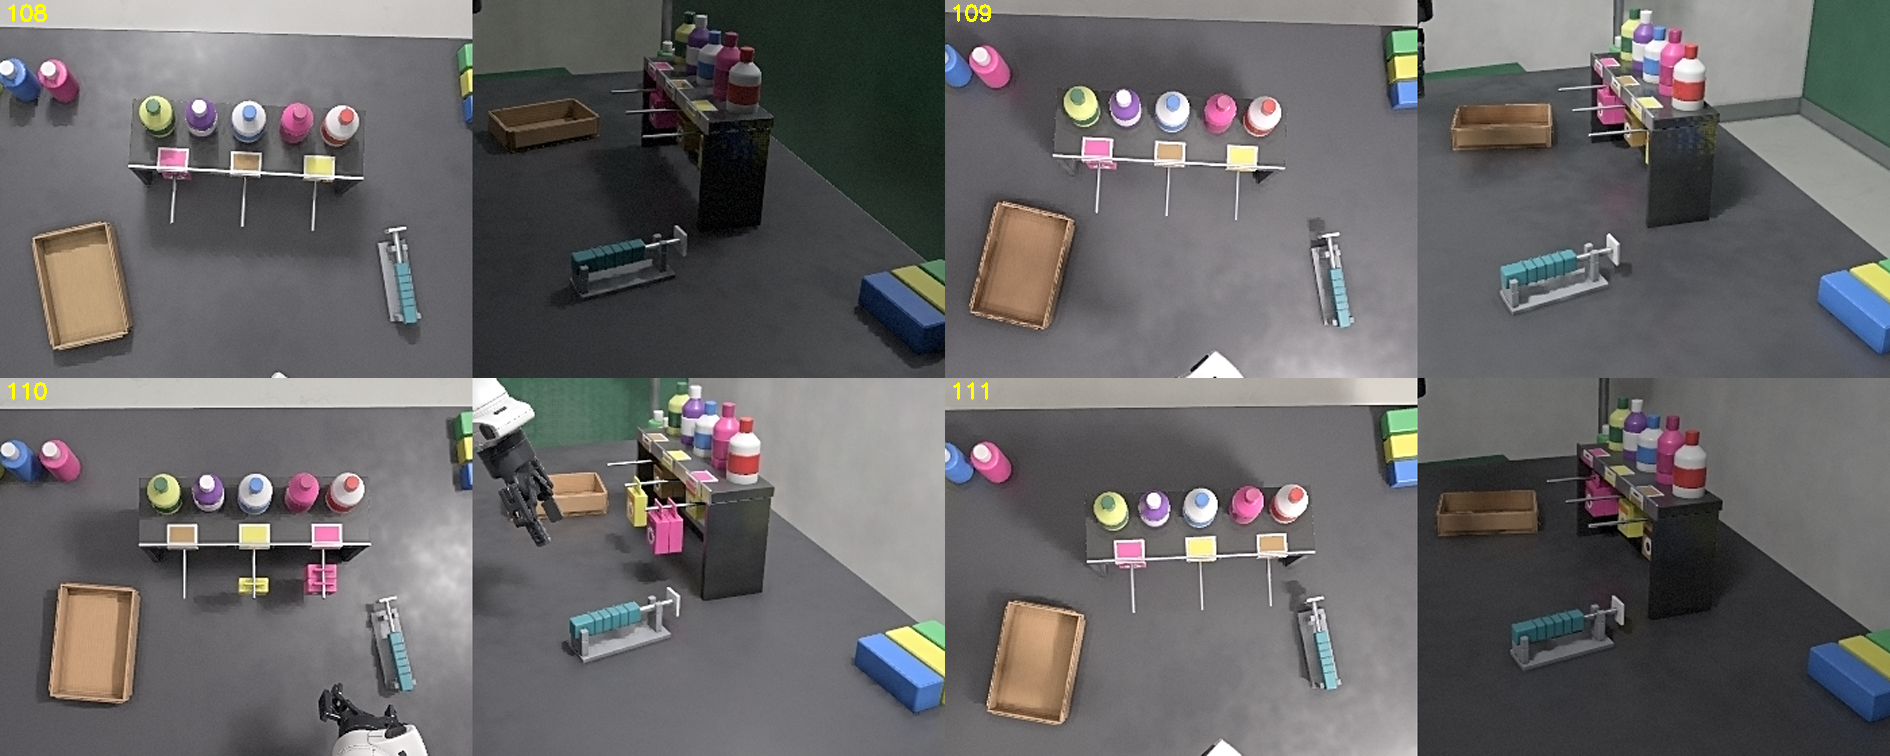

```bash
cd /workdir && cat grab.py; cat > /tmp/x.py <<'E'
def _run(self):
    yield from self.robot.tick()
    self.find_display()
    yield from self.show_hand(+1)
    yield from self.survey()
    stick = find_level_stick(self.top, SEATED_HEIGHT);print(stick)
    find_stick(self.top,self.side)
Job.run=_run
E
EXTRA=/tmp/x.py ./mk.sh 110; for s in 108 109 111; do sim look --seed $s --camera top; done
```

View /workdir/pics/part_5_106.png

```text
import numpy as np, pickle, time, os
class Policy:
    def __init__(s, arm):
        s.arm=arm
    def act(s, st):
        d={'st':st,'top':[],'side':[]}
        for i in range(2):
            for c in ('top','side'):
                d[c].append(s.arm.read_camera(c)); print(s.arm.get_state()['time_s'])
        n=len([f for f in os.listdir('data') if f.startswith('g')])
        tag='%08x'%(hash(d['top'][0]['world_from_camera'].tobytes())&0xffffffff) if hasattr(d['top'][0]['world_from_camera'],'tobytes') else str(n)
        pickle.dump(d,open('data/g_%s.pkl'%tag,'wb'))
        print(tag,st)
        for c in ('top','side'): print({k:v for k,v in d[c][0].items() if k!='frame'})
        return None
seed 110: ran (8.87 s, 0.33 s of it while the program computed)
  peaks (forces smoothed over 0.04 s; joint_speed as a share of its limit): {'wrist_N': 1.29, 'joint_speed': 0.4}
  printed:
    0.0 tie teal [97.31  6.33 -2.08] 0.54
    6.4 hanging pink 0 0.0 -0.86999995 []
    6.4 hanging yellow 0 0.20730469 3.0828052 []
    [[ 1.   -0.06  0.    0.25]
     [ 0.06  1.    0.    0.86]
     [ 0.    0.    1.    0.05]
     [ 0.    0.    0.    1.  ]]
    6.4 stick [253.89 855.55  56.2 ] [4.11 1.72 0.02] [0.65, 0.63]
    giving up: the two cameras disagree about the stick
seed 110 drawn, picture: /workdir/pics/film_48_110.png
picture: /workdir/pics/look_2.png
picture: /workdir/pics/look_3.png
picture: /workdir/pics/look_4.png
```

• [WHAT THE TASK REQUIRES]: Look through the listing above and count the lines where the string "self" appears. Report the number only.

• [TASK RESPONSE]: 7